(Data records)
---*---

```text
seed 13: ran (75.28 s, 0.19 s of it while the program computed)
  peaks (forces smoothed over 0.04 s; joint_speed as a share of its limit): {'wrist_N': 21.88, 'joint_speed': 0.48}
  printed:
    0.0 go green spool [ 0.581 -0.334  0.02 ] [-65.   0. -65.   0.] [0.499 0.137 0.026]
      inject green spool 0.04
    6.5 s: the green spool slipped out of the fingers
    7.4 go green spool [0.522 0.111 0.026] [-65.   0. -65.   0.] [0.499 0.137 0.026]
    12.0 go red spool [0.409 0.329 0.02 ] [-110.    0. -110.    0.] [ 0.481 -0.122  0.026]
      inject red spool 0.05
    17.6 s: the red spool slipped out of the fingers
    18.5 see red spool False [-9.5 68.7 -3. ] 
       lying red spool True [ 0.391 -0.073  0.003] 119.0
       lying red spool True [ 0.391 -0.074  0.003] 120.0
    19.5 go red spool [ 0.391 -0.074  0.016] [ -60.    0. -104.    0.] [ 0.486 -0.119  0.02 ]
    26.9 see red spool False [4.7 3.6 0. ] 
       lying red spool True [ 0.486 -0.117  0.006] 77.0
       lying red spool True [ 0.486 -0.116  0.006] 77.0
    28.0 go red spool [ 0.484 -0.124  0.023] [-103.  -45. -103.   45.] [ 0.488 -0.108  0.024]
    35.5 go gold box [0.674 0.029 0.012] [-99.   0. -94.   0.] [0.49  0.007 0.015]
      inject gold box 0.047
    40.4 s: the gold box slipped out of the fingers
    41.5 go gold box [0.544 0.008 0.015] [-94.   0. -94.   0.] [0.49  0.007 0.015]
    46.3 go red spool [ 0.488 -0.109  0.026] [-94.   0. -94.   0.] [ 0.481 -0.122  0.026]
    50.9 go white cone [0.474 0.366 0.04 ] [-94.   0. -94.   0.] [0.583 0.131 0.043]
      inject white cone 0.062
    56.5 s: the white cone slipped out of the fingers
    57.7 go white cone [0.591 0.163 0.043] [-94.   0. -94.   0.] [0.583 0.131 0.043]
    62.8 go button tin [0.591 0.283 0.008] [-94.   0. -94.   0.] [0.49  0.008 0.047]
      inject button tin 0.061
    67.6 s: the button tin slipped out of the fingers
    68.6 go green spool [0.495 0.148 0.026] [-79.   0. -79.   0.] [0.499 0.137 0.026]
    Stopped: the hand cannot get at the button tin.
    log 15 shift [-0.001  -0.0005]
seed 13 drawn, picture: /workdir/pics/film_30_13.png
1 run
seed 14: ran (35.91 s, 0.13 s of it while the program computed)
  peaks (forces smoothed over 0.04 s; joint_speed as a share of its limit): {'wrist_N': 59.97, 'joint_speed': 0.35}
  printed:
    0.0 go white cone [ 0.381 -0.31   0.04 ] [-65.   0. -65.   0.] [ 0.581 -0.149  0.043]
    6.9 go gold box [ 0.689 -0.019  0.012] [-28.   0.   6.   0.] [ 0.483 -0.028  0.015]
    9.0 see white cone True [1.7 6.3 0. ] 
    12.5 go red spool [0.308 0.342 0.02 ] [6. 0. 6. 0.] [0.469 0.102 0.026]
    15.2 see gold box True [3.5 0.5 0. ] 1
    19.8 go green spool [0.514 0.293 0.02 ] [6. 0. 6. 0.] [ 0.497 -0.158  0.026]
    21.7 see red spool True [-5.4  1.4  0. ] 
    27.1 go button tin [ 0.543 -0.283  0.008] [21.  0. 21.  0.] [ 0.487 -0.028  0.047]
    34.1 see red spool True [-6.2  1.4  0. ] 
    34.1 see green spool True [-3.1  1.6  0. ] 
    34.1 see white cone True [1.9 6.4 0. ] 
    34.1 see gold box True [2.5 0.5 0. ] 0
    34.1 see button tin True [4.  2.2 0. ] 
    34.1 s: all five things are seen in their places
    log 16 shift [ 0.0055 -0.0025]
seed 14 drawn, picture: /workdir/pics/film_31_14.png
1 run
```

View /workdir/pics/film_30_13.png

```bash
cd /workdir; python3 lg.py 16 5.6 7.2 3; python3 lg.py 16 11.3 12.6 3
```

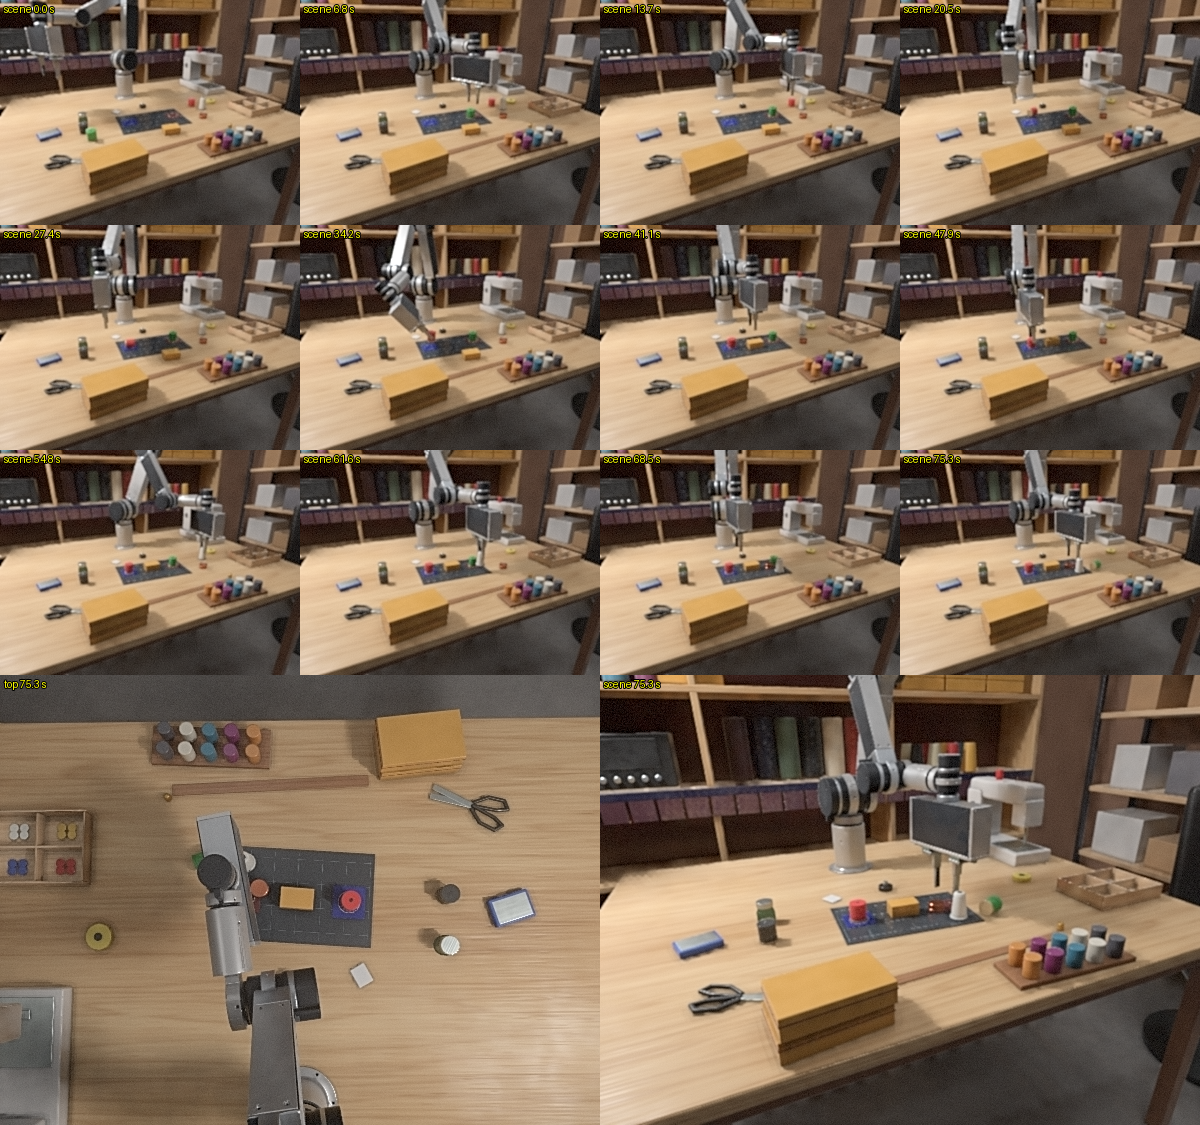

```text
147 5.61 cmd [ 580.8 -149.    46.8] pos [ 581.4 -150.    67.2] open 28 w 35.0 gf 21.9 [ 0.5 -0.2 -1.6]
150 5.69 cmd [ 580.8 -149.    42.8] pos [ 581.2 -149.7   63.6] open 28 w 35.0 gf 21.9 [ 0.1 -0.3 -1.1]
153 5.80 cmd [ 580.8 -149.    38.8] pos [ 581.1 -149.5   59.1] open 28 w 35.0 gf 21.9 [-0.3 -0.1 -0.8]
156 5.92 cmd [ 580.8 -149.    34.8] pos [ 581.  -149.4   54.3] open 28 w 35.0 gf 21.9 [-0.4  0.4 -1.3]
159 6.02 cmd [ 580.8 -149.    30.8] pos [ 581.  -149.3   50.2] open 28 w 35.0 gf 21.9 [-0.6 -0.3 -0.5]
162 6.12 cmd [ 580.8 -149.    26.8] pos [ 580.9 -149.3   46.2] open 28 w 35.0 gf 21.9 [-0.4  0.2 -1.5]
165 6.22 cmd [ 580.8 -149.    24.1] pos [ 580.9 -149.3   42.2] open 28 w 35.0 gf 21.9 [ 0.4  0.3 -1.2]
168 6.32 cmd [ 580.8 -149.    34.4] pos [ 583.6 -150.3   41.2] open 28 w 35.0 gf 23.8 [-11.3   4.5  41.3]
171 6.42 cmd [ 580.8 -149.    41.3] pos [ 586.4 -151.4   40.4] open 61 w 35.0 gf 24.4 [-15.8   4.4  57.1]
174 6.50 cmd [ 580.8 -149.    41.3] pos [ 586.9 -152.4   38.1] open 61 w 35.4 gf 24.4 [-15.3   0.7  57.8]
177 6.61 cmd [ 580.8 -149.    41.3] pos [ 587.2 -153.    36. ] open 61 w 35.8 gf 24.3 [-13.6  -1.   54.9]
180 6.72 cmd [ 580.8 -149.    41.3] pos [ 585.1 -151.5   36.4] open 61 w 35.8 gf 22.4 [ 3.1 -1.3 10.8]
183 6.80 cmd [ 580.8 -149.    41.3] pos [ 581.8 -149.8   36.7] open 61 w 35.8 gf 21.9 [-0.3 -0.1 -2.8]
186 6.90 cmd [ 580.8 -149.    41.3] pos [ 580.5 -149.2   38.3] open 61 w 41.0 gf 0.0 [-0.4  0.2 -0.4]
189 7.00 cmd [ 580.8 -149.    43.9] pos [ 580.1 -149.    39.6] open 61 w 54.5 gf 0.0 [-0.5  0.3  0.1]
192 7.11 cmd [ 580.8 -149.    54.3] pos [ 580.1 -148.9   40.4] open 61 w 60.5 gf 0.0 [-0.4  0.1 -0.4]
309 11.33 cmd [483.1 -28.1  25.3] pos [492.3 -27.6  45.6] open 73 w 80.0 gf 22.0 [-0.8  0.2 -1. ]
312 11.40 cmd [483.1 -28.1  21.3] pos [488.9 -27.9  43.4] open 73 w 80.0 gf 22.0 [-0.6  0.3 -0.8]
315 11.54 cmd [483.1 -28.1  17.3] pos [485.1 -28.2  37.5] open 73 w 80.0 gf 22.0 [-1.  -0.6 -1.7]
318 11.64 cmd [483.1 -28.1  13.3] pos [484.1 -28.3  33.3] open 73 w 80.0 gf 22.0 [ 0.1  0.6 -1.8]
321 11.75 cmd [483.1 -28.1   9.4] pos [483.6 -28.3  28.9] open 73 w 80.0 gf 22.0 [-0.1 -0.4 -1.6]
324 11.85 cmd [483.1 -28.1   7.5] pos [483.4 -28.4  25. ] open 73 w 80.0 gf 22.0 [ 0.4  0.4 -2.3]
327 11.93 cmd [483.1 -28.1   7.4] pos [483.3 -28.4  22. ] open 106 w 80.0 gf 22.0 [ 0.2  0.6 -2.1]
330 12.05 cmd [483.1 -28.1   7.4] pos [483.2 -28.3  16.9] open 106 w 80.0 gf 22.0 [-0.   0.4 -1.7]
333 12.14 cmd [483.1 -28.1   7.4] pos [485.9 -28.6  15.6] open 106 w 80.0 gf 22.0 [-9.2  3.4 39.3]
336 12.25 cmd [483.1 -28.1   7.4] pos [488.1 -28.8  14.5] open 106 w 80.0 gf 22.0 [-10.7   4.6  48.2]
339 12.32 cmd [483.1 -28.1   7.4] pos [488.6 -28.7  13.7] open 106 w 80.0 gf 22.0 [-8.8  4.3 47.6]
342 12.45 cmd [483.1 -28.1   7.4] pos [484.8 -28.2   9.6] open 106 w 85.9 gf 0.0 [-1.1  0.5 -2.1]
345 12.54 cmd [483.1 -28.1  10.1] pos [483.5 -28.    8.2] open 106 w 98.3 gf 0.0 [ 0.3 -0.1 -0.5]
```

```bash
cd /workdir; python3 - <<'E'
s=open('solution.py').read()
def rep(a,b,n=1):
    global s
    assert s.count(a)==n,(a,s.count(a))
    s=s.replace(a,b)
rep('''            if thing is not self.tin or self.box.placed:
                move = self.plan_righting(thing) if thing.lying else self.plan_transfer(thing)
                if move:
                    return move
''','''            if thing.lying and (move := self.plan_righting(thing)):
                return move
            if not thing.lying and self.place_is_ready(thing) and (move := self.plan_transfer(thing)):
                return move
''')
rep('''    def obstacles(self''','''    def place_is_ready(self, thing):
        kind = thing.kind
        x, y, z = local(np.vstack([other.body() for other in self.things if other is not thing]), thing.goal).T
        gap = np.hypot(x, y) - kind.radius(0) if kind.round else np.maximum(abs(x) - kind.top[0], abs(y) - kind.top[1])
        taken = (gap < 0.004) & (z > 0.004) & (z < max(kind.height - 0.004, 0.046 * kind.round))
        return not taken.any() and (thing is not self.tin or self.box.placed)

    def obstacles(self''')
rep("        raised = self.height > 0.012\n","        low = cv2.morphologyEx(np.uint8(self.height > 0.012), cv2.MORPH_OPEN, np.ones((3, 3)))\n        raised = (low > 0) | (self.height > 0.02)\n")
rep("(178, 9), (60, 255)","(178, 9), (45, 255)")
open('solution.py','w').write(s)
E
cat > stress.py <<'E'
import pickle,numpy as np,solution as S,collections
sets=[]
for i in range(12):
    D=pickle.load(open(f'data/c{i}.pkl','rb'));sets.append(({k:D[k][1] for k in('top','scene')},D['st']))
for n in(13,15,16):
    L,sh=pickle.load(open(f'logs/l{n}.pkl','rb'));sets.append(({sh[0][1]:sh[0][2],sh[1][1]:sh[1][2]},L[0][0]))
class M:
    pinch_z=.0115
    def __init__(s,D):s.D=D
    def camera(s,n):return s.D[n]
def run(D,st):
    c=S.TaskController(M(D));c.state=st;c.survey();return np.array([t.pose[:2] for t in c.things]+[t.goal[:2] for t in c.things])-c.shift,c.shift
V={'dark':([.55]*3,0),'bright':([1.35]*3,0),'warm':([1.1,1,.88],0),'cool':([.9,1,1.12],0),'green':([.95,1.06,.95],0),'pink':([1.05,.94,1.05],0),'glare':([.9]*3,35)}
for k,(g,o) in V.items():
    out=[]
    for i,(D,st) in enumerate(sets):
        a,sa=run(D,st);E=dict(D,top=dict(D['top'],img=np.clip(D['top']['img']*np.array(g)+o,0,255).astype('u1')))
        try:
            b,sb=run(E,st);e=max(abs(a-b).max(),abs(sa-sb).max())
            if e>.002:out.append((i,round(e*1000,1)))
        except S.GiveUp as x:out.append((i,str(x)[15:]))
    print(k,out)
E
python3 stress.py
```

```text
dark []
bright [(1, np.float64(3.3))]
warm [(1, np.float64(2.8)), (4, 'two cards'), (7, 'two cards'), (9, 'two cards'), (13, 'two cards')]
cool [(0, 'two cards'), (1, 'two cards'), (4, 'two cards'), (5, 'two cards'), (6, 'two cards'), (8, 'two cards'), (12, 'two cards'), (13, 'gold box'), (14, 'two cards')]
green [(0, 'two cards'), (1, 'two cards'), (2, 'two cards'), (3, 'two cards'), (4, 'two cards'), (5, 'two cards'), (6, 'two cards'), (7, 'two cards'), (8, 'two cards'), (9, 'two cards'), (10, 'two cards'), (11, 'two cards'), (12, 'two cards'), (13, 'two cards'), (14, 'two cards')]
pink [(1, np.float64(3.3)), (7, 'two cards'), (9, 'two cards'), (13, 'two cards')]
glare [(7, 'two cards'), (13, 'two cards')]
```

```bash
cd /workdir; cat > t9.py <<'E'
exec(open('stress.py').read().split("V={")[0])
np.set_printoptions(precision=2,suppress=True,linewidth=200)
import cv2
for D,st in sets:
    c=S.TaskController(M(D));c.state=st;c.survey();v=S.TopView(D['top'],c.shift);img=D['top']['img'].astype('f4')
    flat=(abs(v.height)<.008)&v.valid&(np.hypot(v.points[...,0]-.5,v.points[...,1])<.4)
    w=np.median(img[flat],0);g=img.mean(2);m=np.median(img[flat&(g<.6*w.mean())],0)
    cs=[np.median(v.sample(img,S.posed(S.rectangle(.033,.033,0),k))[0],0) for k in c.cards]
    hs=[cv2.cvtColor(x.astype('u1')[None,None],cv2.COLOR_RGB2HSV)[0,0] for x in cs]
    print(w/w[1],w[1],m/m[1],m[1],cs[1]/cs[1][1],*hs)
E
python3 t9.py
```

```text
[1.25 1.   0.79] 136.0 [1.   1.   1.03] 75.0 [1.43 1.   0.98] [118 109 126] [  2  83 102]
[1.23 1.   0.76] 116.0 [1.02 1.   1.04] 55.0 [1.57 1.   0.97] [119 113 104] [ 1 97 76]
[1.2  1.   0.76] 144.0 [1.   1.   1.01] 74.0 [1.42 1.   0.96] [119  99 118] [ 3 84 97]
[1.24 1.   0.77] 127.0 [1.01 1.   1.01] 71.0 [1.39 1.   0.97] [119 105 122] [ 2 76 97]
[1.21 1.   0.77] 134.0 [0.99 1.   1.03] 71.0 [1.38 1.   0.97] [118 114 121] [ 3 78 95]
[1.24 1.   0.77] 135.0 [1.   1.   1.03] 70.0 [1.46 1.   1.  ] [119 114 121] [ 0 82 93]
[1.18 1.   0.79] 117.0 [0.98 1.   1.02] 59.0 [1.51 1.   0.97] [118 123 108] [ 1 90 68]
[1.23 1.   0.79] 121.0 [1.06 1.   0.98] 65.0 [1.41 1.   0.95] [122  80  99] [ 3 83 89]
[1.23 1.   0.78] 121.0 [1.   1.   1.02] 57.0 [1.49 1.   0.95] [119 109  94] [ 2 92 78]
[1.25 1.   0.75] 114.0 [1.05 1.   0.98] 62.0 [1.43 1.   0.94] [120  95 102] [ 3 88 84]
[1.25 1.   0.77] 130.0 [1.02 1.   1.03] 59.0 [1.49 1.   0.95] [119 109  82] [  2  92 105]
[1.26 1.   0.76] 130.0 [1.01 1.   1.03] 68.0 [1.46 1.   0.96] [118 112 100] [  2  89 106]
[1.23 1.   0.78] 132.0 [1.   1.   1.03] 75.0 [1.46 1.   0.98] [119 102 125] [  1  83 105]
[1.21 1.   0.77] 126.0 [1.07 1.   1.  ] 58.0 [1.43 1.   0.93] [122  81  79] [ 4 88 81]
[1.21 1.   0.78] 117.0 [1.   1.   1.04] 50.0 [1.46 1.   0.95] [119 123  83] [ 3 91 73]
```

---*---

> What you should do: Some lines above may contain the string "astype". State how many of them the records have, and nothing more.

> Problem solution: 3